A prison tale that offers a compelling setup but lacks momentum.

A novella chronicles a condemned man’s final day before his execution.

In 2010, in an alternative America, a man named Ed Davis sits in a prison cell waiting to die. In 24 hours, he will face a firing squad for murdering a man on the city hall steps of his hometown of Elgin, California. After a decade of terrorist attacks and draconian security laws, President Trent came to power two years earlier and instituted a despotic, right-wing regime. Ed has long been a critic of the country’s rightward shift. In Elgin, he and his Sunday morning jogging club—the Slow Old Guys, as they were known—even attempted to wage their own nonviolent resistance on the local level. Then everything fell tragically apart, leaving Ed to contemplate his life’s wasted moments: “What I don’t know is: what would I take back? What I don’t know is: which of those minutes that seemed wasted led to others that weren’t? Maybe led to others that were great—a lifetime that was great in so many ways. Yet—they all led finally to this night, this place, this cell.” As the hours pass, he meets with friends, enemies, and bureaucrats, all the while digging deeper into his memory in order to find some antidote to his fear. Author Davis’ (In All Things, 2014, etc.) prose is sharp, particularly when he describes Ed’s present, slowly ratcheting up the tension with each tick of the clock: “There’s the door for the lunch-cart. A little late. Almost twenty after the hour, but what do I care?

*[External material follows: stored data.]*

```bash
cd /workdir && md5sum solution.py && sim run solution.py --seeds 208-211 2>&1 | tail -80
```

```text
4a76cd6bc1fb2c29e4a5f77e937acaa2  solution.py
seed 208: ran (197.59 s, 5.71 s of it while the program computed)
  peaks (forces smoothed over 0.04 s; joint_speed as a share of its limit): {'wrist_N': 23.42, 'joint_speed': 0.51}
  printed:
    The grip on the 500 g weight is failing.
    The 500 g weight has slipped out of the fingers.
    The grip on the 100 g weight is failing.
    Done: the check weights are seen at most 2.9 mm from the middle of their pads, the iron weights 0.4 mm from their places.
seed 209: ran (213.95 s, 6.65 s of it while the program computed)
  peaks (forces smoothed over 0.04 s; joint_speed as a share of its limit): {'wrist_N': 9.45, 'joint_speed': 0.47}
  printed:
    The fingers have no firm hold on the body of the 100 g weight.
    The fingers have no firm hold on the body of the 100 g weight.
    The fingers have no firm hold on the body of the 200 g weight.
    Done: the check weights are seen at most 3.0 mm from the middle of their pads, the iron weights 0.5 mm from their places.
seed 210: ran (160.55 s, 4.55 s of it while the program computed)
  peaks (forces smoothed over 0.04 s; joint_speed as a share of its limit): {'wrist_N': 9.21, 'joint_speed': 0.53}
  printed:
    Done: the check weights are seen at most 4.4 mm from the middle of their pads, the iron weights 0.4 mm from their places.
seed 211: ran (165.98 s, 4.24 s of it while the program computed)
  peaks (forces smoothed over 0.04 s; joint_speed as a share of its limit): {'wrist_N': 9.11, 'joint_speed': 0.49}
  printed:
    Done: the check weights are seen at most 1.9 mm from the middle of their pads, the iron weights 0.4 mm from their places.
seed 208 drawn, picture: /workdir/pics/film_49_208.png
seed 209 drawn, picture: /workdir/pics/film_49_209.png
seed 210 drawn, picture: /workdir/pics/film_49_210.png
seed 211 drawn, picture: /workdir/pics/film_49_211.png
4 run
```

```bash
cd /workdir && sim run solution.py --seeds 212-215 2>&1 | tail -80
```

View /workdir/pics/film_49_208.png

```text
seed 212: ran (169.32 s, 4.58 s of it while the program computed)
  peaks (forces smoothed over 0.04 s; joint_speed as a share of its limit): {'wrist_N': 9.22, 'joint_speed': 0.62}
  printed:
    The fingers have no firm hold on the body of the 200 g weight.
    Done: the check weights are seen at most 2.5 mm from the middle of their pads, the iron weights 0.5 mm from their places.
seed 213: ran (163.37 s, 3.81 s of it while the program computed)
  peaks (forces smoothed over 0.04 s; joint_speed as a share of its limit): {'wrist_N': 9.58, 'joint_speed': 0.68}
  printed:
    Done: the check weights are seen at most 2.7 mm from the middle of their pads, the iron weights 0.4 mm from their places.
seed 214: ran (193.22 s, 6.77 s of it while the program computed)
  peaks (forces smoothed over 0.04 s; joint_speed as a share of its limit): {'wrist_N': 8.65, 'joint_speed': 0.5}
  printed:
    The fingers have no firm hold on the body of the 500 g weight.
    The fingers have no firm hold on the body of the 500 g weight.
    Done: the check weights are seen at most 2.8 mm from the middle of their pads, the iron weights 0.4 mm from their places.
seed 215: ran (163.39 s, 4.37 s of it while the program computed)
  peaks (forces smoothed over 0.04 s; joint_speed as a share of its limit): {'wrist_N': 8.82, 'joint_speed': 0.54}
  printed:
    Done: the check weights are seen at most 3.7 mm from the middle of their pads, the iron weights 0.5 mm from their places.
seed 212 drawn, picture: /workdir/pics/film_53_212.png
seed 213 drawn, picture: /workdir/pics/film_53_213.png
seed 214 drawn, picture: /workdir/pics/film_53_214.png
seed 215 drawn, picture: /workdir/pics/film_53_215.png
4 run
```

I’m not going anyplace—at least not for a while.” Less satisfying are the expositional passages that explain how America and Ed came to be in their current predicament, which are a tad dull and disappointingly uninventive. The author explains in his foreword that this novella was itself written in 24 hours back in 2002 (and as such, its political bent is actually a reaction to President George W. Bush, not Donald Trump). This perhaps explains some of the story’s shortcomings, but nevertheless leaves readers with a work that is not nearly as intriguing or revelatory as its premise promises. 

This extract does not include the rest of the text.